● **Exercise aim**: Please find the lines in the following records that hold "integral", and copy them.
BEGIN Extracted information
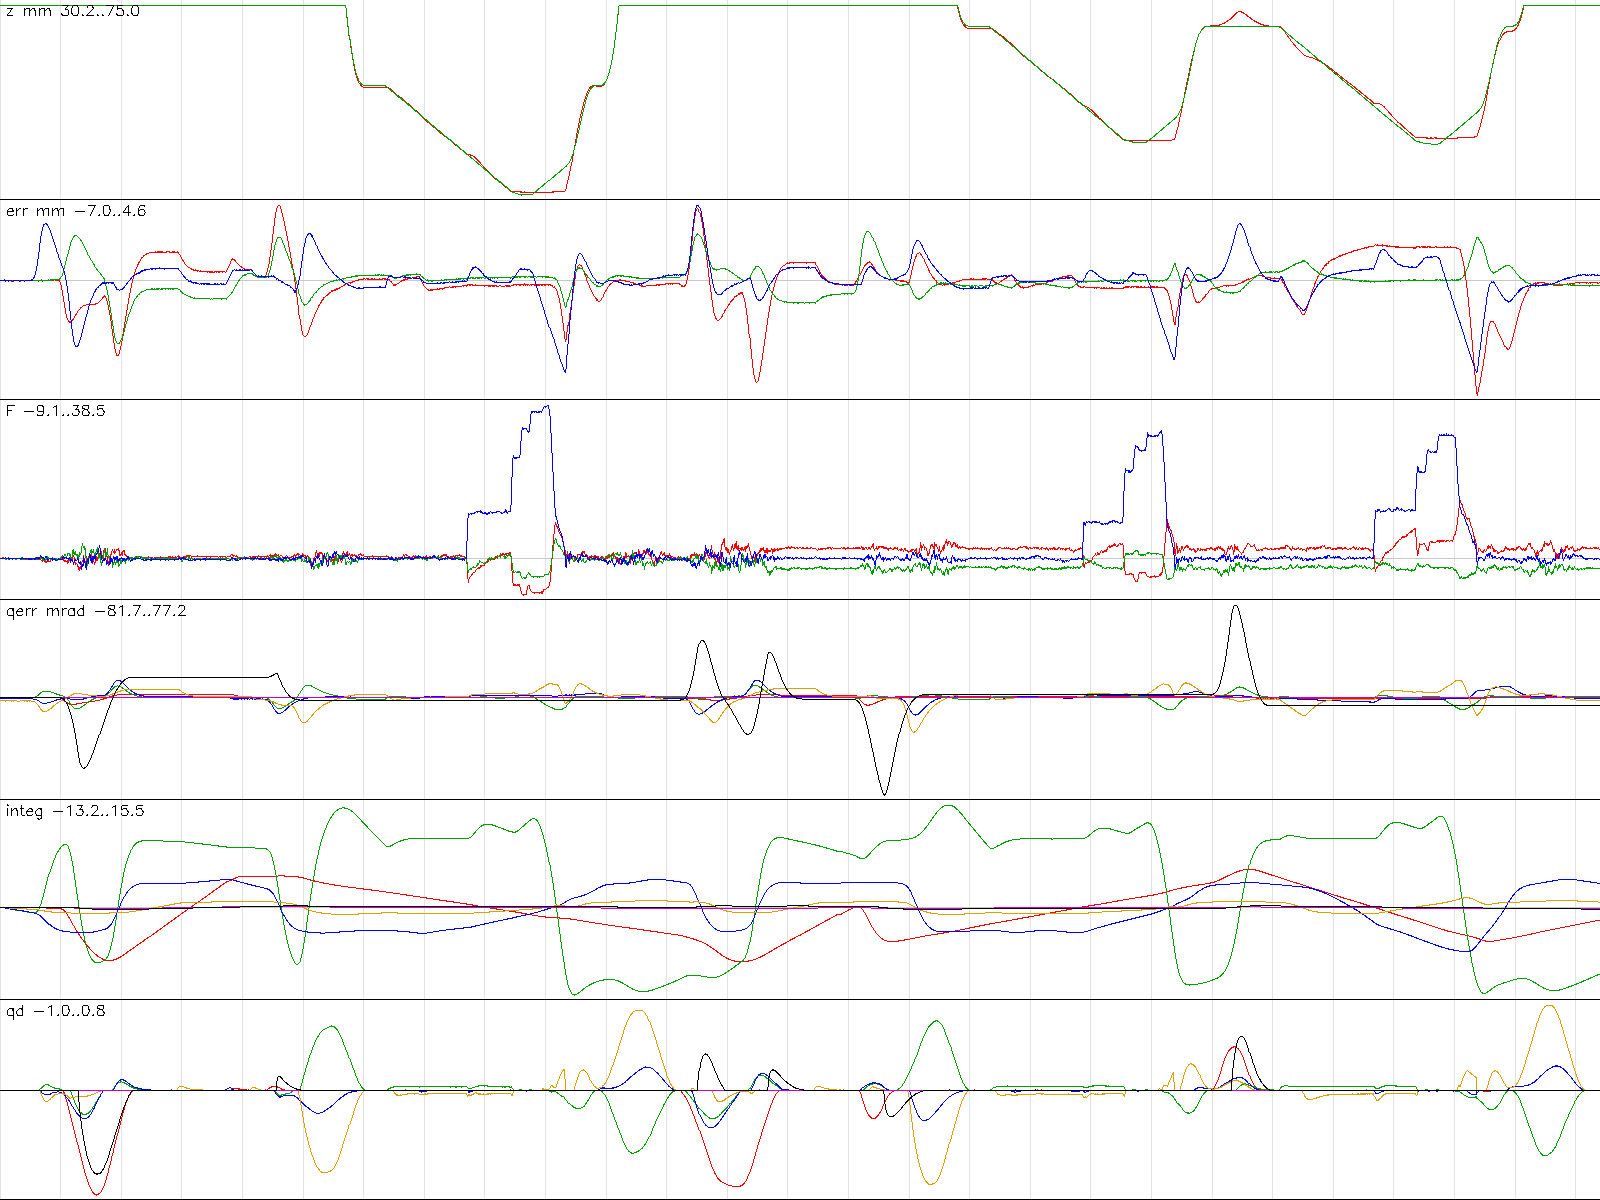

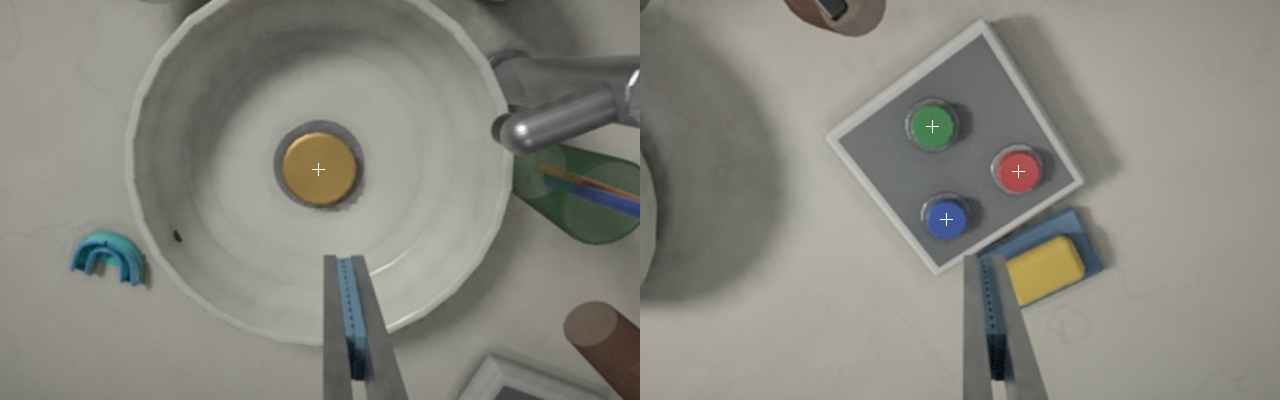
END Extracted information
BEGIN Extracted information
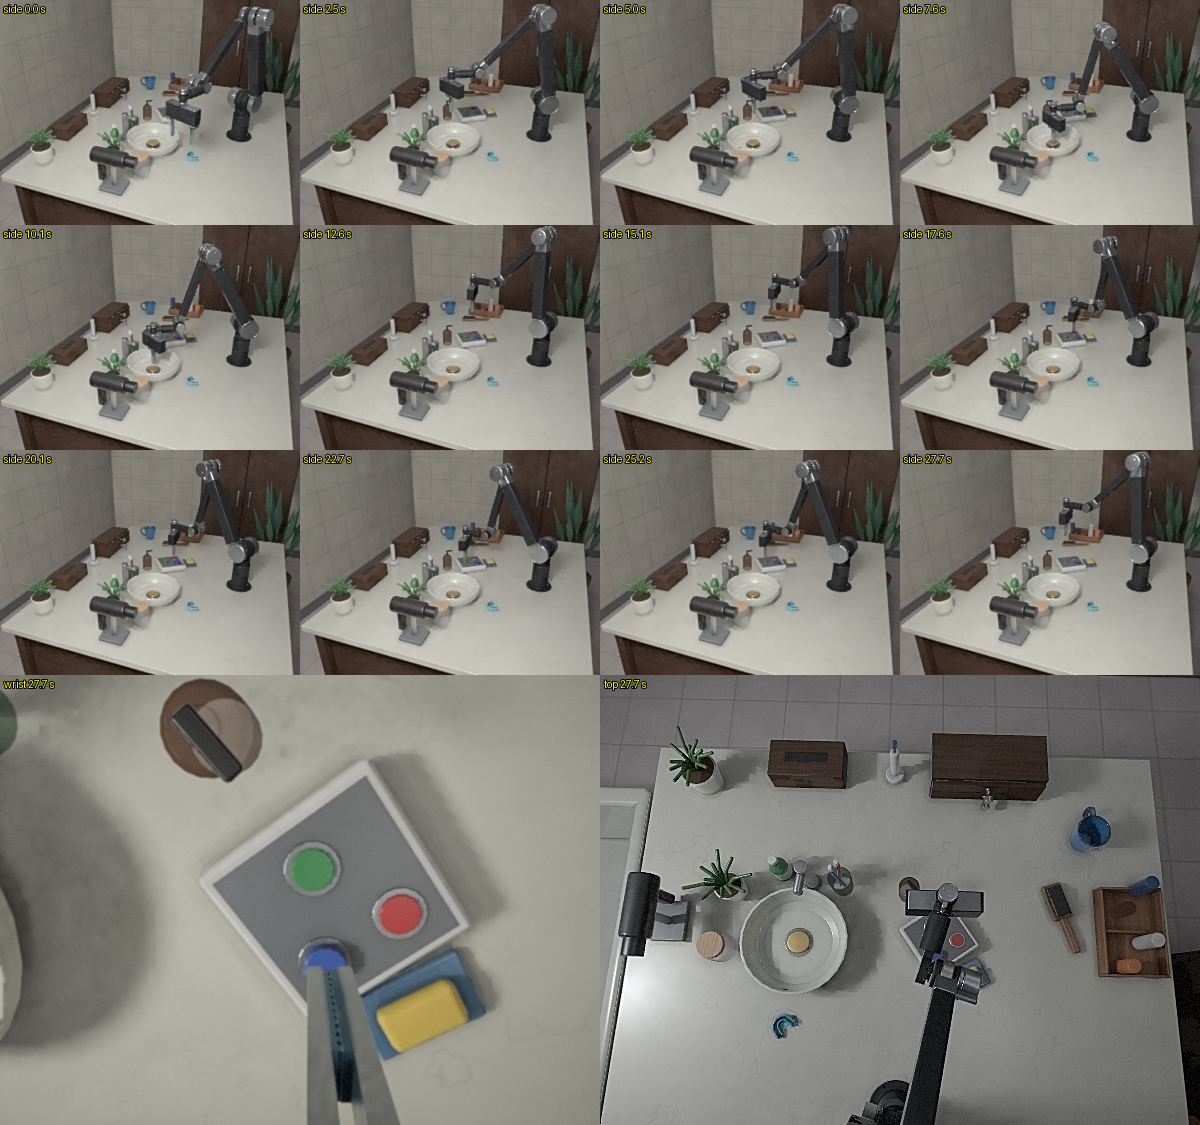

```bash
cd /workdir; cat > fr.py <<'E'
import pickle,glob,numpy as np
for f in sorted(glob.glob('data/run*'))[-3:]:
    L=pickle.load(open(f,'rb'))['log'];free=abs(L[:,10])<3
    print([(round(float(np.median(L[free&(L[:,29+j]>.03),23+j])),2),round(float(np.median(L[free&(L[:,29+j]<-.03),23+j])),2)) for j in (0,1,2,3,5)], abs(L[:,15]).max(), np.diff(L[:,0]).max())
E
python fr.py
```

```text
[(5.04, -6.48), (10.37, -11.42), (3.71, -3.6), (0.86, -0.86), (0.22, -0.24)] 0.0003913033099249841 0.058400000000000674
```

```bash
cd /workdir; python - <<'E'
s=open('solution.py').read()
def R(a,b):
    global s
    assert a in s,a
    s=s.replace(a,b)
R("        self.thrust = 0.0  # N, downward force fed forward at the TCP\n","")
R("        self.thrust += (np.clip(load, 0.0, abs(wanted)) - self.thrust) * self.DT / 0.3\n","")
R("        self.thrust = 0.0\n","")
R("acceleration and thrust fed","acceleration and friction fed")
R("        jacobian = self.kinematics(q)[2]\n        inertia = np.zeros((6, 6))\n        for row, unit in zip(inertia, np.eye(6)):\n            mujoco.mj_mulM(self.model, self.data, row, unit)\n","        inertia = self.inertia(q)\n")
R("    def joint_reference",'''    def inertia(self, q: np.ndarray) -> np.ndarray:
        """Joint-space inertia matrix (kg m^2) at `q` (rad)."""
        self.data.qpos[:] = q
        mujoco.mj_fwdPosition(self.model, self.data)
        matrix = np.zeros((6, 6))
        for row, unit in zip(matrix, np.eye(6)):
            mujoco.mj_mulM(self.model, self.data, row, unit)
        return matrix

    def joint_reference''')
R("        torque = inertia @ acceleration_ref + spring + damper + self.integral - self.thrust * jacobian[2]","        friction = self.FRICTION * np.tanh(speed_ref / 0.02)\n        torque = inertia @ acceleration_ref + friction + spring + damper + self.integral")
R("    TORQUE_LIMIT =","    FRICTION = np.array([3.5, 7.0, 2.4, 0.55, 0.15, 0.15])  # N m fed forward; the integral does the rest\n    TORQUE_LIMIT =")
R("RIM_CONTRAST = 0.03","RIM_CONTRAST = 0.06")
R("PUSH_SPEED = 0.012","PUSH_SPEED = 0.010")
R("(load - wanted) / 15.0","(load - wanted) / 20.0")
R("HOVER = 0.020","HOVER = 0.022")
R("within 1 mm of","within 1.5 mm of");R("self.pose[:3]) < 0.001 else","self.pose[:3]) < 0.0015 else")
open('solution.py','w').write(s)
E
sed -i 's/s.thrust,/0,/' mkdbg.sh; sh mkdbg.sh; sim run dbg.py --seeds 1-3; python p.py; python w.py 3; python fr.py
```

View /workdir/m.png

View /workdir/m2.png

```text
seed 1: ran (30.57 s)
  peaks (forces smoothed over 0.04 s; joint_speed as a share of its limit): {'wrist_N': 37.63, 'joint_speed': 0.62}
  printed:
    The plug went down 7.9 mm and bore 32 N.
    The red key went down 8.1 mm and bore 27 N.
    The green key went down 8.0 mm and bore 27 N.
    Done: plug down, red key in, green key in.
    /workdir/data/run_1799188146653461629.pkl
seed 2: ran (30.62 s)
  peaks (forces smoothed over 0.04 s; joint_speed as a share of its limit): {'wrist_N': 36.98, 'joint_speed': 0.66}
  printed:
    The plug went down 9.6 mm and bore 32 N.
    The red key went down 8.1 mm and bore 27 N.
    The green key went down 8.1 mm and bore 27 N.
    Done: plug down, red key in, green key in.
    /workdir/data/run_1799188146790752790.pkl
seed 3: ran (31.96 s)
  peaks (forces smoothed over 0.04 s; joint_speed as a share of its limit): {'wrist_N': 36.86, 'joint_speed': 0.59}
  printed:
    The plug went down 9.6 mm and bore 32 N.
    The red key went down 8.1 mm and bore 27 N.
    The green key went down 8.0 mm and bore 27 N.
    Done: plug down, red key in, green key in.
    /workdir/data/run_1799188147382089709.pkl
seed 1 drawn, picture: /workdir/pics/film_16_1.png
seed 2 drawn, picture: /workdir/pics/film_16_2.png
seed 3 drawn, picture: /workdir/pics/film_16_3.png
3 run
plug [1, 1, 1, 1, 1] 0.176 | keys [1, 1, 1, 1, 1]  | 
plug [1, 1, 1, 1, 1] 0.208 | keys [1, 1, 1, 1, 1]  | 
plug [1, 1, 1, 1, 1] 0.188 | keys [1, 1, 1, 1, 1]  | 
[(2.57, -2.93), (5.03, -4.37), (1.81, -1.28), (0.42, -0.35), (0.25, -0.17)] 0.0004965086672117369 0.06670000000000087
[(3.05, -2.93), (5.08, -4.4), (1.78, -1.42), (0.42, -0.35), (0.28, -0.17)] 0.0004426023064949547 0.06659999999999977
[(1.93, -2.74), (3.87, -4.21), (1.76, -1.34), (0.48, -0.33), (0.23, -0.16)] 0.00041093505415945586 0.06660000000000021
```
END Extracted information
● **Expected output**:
R("        torque = inertia @ acceleration_ref + spring + damper + self.integral - self.thrust * jacobian[2]","        friction = self.FRICTION * np.tanh(speed_ref / 0.02)\n        torque = inertia @ acceleration_ref + friction + spring + damper + self.integral")
R("    TORQUE_LIMIT =","    FRICTION = np.array([3.5, 7.0, 2.4, 0.55, 0.15, 0.15])  # N m fed forward; the integral does the rest\n    TORQUE_LIMIT =")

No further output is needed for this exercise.